Tidak bisa dinalarkan, tapi akhir-akhir ini bukti energi besar itu ada. Mengiringi sumpah sabda Eyang- eyang dari Majapahit. Diantaranya: mulai munculnya situs-situs kuno dibarengi jiwa-jiwa yang mulai bosan dengan sistem perpolitikan negara dan ajaran agama tanah sabrang. Lahirnya banyak anak-anak kawong/indigo seakan mengiringi kekuatan spirit untuk menyongsong perang Baratayuda step 1. Dimana perang penghabisan untuk mendorong pergantian zaman. Dan bila digali dengan ngening roso mungkin akan tersingkap kesadaran baru, pengetahuan baru dari leluhur yang berpesan melalui udara yang setiap hari kita hirup.
Tiga hari ini di Blitar Jawa Timur, aku bersama sebagian dari mereka yang peduli dengan masa depan bangsa ini berikrar bersama. Mengheningkan cipta untuk sinau bareng tentang jejak leluhurnya. Bersamaan hari ulang tahun Majapahit yang 726, kita mengekspresikan cinta dan rindu dengan berbagai laku. Mahapatih Gajah Mada pernah menegakan “Bhinneka Tunggal Ika” sebagai rumah besar, diperjuangkan dengan sumpah Palapa, serta di jalankan dengan semboyan Mitreka Satata. Mitreka Satata berasal dari Kakawin Nagarakretagama karangan Empu Prapañca pada zaman keemasan kerajaan Majapahit. Semboyan Mitreka Satata dipakai oleh Mahapatih Gajah Mada.
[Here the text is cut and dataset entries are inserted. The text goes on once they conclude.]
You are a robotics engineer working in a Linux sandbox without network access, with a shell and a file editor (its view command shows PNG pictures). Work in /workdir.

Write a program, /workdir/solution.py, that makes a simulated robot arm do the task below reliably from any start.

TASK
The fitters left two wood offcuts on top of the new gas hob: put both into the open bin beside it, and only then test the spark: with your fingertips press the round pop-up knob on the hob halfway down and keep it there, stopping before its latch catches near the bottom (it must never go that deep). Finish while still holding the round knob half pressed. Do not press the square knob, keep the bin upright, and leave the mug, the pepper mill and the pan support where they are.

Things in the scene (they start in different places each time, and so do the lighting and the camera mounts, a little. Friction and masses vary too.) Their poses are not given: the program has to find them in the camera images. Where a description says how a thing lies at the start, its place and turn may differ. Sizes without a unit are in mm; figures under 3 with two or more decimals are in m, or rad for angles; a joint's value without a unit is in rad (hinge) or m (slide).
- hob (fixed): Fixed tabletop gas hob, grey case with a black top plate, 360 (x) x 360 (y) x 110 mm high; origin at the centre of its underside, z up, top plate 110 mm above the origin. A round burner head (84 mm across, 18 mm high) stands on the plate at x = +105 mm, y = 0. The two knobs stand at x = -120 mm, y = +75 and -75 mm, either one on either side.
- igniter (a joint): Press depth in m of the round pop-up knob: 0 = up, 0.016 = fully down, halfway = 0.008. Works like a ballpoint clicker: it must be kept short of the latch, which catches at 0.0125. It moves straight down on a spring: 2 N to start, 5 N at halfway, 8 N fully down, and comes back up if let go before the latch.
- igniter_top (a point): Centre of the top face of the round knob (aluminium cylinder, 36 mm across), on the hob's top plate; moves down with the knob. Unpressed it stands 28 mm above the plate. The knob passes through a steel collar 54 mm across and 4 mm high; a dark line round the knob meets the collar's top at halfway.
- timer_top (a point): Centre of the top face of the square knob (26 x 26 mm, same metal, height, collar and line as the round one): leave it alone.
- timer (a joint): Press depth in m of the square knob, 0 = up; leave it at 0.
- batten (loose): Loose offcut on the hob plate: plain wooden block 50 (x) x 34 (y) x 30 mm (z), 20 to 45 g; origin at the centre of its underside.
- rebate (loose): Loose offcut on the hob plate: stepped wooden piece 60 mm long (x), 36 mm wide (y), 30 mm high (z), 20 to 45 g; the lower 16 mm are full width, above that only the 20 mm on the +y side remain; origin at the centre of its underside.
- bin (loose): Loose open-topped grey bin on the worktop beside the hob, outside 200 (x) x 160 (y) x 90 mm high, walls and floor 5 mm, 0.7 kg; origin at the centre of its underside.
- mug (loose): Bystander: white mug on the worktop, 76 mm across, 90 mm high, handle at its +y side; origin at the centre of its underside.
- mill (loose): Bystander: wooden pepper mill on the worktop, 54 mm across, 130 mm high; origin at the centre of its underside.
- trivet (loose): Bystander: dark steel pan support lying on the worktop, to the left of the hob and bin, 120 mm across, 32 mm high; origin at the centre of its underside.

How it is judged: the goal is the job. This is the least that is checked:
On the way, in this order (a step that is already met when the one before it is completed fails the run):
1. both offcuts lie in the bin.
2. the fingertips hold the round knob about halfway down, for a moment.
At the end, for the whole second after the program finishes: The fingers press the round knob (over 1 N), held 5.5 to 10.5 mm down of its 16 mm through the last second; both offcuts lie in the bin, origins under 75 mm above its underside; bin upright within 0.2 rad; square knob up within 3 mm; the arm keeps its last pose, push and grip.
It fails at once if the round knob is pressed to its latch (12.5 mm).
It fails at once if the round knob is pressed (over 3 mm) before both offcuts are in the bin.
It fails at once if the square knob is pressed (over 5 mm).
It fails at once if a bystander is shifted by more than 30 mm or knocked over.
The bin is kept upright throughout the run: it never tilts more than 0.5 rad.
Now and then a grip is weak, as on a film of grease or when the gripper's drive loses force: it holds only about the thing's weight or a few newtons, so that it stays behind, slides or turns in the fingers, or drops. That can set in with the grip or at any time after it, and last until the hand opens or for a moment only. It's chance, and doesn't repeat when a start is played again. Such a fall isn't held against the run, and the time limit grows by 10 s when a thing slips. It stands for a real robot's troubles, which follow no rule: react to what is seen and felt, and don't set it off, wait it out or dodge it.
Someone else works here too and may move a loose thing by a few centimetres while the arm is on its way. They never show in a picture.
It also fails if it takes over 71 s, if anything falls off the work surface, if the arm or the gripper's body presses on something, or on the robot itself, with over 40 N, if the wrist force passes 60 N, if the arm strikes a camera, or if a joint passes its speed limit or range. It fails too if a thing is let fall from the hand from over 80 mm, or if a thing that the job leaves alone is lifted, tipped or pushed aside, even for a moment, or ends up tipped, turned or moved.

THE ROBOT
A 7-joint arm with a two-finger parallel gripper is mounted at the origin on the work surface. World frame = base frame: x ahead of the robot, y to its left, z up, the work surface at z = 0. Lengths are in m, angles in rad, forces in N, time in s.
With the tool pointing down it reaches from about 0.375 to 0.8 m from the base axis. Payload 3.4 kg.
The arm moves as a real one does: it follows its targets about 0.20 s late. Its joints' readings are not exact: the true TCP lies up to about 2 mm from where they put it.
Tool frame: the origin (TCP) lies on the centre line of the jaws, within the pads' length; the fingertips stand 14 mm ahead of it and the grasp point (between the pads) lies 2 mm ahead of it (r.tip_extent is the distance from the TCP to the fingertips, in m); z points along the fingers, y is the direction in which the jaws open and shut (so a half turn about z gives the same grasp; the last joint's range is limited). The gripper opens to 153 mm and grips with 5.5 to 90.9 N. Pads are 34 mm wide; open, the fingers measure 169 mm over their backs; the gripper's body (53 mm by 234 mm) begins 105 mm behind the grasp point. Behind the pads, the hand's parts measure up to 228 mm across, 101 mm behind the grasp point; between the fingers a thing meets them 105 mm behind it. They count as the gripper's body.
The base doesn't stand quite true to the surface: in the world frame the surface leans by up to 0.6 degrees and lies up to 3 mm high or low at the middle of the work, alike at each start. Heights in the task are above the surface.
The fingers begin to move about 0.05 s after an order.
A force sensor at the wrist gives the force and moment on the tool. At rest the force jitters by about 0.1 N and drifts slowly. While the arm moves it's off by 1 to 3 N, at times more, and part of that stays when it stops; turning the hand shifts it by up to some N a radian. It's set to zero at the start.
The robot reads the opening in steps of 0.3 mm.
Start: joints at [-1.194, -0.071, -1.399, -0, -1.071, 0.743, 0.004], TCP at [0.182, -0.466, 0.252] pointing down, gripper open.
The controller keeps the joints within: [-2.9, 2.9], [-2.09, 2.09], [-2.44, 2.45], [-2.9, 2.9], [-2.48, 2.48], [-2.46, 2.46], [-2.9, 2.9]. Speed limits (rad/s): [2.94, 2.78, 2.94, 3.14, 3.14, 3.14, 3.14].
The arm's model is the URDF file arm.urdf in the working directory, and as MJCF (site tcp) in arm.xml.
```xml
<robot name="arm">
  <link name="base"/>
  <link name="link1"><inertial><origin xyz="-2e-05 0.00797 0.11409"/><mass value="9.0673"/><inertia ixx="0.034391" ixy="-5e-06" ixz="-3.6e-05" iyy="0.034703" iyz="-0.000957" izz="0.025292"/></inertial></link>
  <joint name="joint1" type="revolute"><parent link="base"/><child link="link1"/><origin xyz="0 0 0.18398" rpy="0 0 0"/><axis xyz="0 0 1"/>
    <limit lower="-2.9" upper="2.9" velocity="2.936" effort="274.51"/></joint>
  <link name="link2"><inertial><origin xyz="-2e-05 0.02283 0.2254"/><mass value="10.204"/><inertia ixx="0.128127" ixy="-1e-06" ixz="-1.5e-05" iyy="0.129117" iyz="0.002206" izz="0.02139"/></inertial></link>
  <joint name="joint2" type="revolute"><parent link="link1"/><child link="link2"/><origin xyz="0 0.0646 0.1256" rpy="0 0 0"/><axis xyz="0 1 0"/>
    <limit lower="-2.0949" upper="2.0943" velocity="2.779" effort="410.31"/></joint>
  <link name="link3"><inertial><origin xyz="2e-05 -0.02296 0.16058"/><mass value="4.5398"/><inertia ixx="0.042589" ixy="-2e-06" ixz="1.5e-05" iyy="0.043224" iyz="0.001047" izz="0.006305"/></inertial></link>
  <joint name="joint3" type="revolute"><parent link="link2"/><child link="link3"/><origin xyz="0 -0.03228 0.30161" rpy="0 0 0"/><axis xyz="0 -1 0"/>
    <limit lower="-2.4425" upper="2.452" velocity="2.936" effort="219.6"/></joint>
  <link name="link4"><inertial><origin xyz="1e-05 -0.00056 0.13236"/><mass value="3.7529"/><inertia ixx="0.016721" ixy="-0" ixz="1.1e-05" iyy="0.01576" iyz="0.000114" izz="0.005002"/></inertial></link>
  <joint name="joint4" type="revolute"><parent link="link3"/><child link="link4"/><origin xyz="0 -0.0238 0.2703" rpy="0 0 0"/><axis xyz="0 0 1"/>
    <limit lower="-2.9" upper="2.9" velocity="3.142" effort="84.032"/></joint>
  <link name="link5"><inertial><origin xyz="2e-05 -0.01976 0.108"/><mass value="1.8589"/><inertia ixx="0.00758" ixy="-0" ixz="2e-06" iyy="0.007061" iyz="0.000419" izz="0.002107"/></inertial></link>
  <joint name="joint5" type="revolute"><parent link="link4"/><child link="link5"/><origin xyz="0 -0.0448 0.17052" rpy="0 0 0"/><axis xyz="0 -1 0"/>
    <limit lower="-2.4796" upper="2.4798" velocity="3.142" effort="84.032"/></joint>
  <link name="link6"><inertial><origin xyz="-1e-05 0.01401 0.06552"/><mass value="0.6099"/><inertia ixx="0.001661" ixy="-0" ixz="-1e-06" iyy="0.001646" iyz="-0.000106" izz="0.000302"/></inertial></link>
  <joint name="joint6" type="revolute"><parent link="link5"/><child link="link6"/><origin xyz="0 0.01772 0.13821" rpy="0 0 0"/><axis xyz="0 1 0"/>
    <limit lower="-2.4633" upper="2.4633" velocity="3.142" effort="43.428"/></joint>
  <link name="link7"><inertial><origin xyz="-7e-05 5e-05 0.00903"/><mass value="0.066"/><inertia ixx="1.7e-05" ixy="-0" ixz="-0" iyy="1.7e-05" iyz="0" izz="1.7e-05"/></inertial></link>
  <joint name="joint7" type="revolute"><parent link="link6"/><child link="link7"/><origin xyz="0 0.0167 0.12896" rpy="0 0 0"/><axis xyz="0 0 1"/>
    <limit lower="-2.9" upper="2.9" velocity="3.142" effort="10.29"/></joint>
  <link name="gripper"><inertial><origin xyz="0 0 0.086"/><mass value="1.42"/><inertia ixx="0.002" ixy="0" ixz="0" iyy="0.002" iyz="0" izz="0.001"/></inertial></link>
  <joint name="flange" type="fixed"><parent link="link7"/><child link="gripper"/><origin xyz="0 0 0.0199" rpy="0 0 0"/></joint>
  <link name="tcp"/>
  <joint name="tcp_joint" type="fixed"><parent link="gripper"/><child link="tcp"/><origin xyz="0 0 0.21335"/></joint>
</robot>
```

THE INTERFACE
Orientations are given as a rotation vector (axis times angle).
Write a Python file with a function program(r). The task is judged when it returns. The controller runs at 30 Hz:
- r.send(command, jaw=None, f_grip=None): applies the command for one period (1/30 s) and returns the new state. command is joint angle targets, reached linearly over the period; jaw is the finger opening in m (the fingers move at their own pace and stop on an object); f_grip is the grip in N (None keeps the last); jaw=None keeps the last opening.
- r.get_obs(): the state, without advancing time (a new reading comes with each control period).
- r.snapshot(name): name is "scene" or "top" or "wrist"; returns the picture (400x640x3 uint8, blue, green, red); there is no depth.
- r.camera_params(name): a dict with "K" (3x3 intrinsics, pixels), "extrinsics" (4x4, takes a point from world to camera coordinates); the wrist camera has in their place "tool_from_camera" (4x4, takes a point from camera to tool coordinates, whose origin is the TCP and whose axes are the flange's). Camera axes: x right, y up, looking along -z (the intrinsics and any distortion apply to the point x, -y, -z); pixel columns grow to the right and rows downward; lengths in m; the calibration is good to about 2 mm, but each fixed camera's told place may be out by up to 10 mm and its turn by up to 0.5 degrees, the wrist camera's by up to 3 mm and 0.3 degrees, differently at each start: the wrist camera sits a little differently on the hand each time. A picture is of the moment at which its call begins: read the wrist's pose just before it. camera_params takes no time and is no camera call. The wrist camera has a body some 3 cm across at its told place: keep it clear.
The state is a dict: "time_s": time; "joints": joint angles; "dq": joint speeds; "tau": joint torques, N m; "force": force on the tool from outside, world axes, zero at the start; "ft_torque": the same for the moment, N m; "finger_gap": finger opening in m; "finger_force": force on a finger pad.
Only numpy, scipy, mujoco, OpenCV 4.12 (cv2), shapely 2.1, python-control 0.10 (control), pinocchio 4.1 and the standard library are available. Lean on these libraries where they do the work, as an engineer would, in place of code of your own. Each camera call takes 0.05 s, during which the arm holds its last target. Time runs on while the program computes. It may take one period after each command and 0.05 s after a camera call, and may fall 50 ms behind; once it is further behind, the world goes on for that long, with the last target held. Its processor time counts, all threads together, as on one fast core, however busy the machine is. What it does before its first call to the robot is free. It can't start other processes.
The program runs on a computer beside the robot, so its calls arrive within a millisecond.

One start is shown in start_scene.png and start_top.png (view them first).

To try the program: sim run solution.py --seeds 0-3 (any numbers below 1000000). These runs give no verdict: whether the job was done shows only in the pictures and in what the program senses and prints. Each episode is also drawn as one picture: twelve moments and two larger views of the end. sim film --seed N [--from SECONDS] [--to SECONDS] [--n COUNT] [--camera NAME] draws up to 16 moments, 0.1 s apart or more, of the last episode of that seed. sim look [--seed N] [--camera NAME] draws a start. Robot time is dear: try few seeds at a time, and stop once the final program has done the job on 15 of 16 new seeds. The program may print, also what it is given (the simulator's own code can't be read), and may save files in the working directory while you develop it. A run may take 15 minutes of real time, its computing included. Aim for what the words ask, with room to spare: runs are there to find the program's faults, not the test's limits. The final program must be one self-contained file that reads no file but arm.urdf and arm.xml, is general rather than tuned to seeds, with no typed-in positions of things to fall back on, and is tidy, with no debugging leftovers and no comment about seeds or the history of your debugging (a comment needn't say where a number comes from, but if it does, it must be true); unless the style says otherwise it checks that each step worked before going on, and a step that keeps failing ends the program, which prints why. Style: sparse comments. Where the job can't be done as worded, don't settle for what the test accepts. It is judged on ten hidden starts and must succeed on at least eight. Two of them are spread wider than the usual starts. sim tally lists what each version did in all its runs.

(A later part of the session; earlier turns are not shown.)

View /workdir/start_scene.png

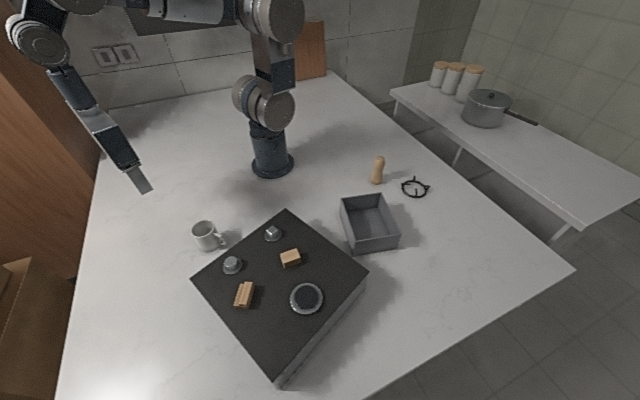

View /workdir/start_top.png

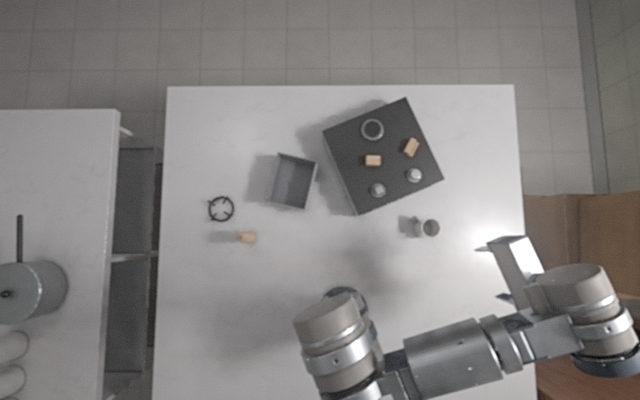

Sebagai landasan dalam menjalankan politik luar negeri Majapahit yang bersifat kekerabatan, hidup berdampingan secara damai dengan negara-negara di kawasan Asia Tenggara. (Wikipedia)
Hari ini aku memilih jalanku, bersama beberapa kesatria agung yang masih menunggu dan terus berjuang. Kutirakatkan diri untuk terus berusaha mencintai sesamaku serta mengajarkan apa yang harus kuajarkan. Setidaknya di usia belia ini aku mulai belajar berpuasa tentang ambisi dan kepentingan kekuasaan. Kutularkan tutur eyang-eyangku, kukenalkan pada sebagian saudaraku sebangsa tentang budayanya dan menyadarkan bahwa kita adalah bangsa yang besar. Bersama kita belajar mengungkap ngilmu adiluhung yang ada di negeri ini, berkumpul bersama berbagi asa. Rakyat sudah lelah dibodohi, mereka hanya menjadi korban-korban peternakan elit politik. Dibumbui dengan agama baru yang kaku dan memaksa menyeragamkan di tanah yang sejatinya lahir dengan keindahan keberagaman.
….
Sesanggit..
“Nduk.. Le.. Kae wus wayahe Srengenge cemlorot, ayo gek podo tangi..
Kae lo omah lemahmu.. Ayo ndang diagem sesandangmu…
Bebarengan ayo nyulam soko gurune, kanggo agawe cagak panyangga omahmu..
Ojo suloyo.. Ojo nangis.. Wes.. Wes.. Ayo -ayo..
Sing wuto dituntun, sing lumpuh digendong…
Nduk.. Le.. Elingo marang piyanggamu, yen sejatine getihku manjing ono badan sariramu..
Ojo keder.. Ojo minder.. Yen uripmu dipetengke..
Sugih o eling.. mesu o budhi lan rasamu..
Perbawaku bakal jangkung jejeran sanggit ono ing rasamu..
Bakal padang dalanmu marang mapah laku tumuju Suryo Majapahit kang wancine mentas…
……. …….. …….
” SURO DIRO DJAYANINGRAT LEBUR DENING PANGASTUTI”
.
(Sanggit Mbah Gajah Mada, 17 November 2019 Candi Penataran Blitar)
.
.
Retreet Persaudaraan Matahari,
Bersama komunitas Mahadaya Suwung Blitar. 16-17 November 2019
“Kaweruh Kepemimpinan Nusantara”.
Di: Pendopo Tri Loka Wus Kaeksi Rumah Kepala Dinas Pariwisata, Pemuda & Olahraga Blitar, sekaligus seorang Dalang, Bpk. Suhendro Winarso. (Ki Dalang Suhendro Winarso).